Atrapados en el limbo turco

Miles de refugiados yazidíes y kurdos malviven sin educación y sanidad ni recursos para poder viajar a Europa

El País, NATALIA SANCHA, 25-09-2015

“Somos realistas. Ni Alemania va a traernos un billete para Europa, ni podemos regresar a nuestro hogar. No podemos elegir”, señala Bakisa Barakat, de 60 años. De semblante apacible y ojos tristes, viste de blanco, el color de luto para los yazidíes. El blanco asoma en cada tienda de esta silenciosa comunidad, recuerdo de las más de 5.000 víctimas a manos del grupo Estado Islámico (EI), en la violenta ofensiva de agosto de 2014 en el norte de Irak.
/ N. SANCHA
Katina Mohamed y su vecina Yida, dos refugiadas yazidíes, en su casa de Diyarbakir, al sur de Turquía, el 12 de septiembre.
Las familias Barakat y Mohamed cumplen este mes un año de exilio en Turquía, tierra de acogida para casi dos millones de refugiados. Los primeros son iraquíes yazidíes del monte Sinjar, una confesión que mezcla zoroastrismo, cristianismo e islam, y a quienes los yihadistas consideran paganos y, por tanto, objetivo de su violencia. Los segundos son kurdos de Kobane, pequeña localidad en el norte de Siria, arrebata al EI a principios de año por milicias con apoyo de EE UU.
Ambas familias viven en la localidad de Diyarbakir, a unos 120 kilómetros al norte de la frontera siria. Sin recursos, no tienen ni adonde ir ni hogar al que volver. De sus casas solo queda un montículo de piedras y marcos de puertas resquebrajadas.
En un campamento a 20 kilómetros de Diyarbakir, 3.000 yazidíes que huyeron del EI viven su particular limbo. “Han sufrido mucho, por lo que temen a todo y no se mezclan fácilmente con otras comunidades”, comenta Pinor Kaya, de la ONG turca STL.
Con la mirada perdida, Bahar Barakat, de 28 años, nuera de Bakisa, relata cómo tuvieron que huir con lo puesto cuando el ataque les sorprendió de madrugada. “Despertamos ante los gritos de vecinos que estaban siendo degollados. Salimos descalzos, en plena oscuridad”.
Seis días de pesadilla
A esta familia no le queda energía para narrar la pesadilla de seis días que vivieron en el monte Sinjar. Bahar no ha vuelto a ver a su hermana, secuestrada por el EI. “Sentada en esta tienda hora tras hora, día tras día, el tiempo se convierte en un lastre para la mente”, afirma Bakisa.
Hace un año también que Katine, de 53 años, y Jamel Mohamed, de 55, huían de Kobane. El EI provocó una estampida de hasta 350.000 almas que se agolparon durante varios días ante las verjas de la frontera turca. “Nos dijeron que aquí los vecinos nos acogerían bien y además podemos hablar kurdo”, afirma Jamel. Muchos de los que han logrado regresar a Kobane son testigos ahora de una ciudad arrasada, sin infraestructuras o comida.
Acogidos por el Gobierno turco, no pueden sin embargo disfrutar de escolaridad o servicios médicos. Reunir los 28.000 euros que necesitan de media muchas familias para un pasaje ilegal a Europa es un lujo fuera de su alcance. Centrados en la supervivencia diaria, los refugiados recurren a pequeños trabajos como la recogida de plásticos entre basuras por entre tres y seis euros diarios. Los más jóvenes hacen lo propio en las obras como peones.
Pero numerosos hombres han quedado invalidados para el trabajo de canteras. “Los traumas de la guerra han acabado por mutar en enfermedades crónicas, inhabilitándoles para el trabajo”, comenta un trabajador social de STL.

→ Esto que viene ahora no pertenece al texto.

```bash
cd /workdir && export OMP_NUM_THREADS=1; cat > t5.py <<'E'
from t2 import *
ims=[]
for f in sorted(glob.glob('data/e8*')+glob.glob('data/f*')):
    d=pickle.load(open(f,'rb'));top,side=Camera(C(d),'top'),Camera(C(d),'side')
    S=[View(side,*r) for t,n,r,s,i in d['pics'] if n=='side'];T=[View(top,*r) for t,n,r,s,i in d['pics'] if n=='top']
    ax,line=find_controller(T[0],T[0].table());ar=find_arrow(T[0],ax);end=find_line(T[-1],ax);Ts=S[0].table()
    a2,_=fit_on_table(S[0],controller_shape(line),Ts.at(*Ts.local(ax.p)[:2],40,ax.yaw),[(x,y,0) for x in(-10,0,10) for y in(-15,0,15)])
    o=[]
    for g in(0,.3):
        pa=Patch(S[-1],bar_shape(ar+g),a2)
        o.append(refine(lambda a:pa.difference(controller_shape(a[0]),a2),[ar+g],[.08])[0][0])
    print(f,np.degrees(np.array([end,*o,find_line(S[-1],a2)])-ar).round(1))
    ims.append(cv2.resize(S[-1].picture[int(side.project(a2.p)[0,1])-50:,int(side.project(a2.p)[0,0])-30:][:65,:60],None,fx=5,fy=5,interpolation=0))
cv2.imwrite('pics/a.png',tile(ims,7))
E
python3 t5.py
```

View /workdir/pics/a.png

“Estamos muy agradecidos, pero ahora vivimos con ropas usadas de vecinos, y de los restos que nos dan. Es muy duro verse así. Yo construí un hogar”, dice Faruk Qanawaki, a quien dos años atrás le amputaron la pierna izquierda por problemas de diabetes. “En un solo día, perdí 60 años de mi vida. Solo quiero volver a mi tierra y morir allí”, dice el septuagenario, enjugándose las lágrimas.